In order to start traffic capturing with winpcap, you can use the following command: .\WinDump.exe -i 2 -s 0 -w ./Test-dummp.pcap

If you have further questions, don't hesitate to ask.

wazowski78 commented 6 years ago

Thank you very much for your reply! I know pcap files sinffing tools well, I suppose when you play your game, you can set up the pcap sniffer to log only some ports to refine the search, can you tell me if there is any set up for that or do I have to use all the data log? And other thing, could you please tell me the correct order to do it? I mean, when I have my pcap file, what is the order I have to execute you scripts to generate my game movement? Thanks a lot :)

phylib commented 6 years ago

Thank you for clarifying your question. Basically, we performed two different analysis.

First, we analyzed the network traffic using Wireshark and the Python library tshark. Details on that can now be found in the Tools/NetworkAnalysis-Folder. The added scripts can already be used to create graphs, visualizing the network behaviour.
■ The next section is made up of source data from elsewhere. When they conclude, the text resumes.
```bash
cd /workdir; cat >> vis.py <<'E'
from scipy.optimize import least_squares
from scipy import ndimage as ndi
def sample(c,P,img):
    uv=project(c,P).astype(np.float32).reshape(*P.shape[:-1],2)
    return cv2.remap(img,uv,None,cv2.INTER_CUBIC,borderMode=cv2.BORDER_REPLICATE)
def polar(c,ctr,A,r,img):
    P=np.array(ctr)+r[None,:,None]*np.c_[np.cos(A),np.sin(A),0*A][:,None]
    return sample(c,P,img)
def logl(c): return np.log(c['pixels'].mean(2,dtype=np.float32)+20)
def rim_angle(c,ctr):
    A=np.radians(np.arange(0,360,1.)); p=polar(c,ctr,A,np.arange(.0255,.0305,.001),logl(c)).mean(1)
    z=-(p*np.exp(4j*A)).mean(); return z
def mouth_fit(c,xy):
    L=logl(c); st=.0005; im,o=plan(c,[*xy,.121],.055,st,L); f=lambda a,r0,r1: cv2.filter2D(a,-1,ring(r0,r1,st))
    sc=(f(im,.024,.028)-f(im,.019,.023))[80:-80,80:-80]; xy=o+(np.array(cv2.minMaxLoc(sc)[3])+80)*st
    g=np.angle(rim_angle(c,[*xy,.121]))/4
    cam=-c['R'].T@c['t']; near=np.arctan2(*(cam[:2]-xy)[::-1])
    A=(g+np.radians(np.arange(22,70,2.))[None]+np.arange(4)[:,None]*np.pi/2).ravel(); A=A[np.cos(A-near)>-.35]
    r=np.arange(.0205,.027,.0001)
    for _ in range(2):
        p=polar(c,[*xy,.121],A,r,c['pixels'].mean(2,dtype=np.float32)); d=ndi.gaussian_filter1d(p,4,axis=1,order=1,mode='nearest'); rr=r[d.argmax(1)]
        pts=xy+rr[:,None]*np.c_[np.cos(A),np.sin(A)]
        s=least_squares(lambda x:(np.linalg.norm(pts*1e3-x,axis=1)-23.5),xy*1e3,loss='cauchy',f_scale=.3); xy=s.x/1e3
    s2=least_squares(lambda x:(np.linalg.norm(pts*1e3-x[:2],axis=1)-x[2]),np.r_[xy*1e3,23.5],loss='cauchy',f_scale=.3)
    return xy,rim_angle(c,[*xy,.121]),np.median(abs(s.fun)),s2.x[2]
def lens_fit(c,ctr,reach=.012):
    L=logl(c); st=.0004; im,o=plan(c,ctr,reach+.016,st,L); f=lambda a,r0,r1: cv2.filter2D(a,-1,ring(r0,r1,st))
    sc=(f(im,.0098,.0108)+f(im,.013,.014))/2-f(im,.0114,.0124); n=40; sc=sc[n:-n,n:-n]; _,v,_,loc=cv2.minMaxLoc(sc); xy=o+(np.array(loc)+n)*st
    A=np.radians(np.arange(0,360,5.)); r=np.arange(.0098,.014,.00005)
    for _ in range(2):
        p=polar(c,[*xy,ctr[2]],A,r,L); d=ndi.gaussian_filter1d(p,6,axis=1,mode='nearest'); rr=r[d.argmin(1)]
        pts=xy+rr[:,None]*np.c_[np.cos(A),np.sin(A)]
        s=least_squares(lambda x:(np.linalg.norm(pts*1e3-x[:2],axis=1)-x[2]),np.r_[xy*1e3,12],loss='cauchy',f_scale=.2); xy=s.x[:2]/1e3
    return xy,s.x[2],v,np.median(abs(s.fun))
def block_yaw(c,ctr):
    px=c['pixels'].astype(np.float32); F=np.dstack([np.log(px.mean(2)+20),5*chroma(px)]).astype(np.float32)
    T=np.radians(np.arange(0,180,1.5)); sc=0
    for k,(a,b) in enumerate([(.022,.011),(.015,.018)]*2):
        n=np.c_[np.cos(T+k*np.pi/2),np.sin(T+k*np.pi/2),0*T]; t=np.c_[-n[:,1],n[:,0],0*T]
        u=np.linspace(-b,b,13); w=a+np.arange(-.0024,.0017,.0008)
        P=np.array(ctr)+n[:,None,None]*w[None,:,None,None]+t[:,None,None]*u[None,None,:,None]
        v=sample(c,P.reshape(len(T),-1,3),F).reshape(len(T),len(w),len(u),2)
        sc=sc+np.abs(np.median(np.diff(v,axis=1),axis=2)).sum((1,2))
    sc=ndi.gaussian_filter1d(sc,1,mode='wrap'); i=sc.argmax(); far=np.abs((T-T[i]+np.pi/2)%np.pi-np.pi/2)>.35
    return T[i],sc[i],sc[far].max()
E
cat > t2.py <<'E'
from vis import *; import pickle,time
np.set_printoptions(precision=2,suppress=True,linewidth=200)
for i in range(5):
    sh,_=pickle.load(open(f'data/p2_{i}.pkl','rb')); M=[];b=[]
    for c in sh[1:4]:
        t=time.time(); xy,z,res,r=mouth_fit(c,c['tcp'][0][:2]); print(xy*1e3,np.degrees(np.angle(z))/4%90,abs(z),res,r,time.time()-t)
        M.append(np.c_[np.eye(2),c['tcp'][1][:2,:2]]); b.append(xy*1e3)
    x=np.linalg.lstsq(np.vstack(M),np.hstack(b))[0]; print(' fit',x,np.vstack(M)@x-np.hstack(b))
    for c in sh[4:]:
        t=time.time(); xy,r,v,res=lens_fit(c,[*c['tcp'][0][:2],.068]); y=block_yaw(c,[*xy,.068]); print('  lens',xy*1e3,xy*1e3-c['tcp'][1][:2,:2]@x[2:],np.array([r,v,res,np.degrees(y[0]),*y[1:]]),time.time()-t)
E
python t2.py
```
For tracing your position on the game map, you need to capture the screen-content while playing the game as well. Therefore, you can use for instance ffmpeg. The following command can be used to start screen capturing, with the current system time as overlay over the resulting video:

ffmpeg.exe -f dshow -rtbufsize 1024M  -i video="UScreenCapture" -vf drawtext=fontfile='C\:\\Windows\\Fonts\\Arial.ttf':text='%{localtime\:%X}':fontcolor=red:fontsize=64 -c:v libx264 -preset ultrafast -pix_fmt yuv420p ../../output.mp4

If you want to extract information, such as the number of active players or the current game phase, from this video, you could have a look to the FortniteVideoAnalysis script. Unfortunately, I have had no time to enhance code documentation for this script. If you are interested in this information, try to have a look at this file and contact me if it's not behaving as expected.

The players position in the game world can be extracted by the Python-Scripts in the repository of Mathias Lux (linked as submodule). Be aware that you have to adapt these scripts for your needs (e.g. adapt resolution, approximate position of the minimap in the video,...). Furthermore, the sample map used for matching the position is the map of the February version of Fortnite, if you use it for the current version of Fortnite, the map has to be replaced with a more current one. We currently develop a more simplified possibility to trace the players position, but it's still buggy and in active development. As soon as it works, we publish it in this repository as well.

If you have further questions, feel free to ask.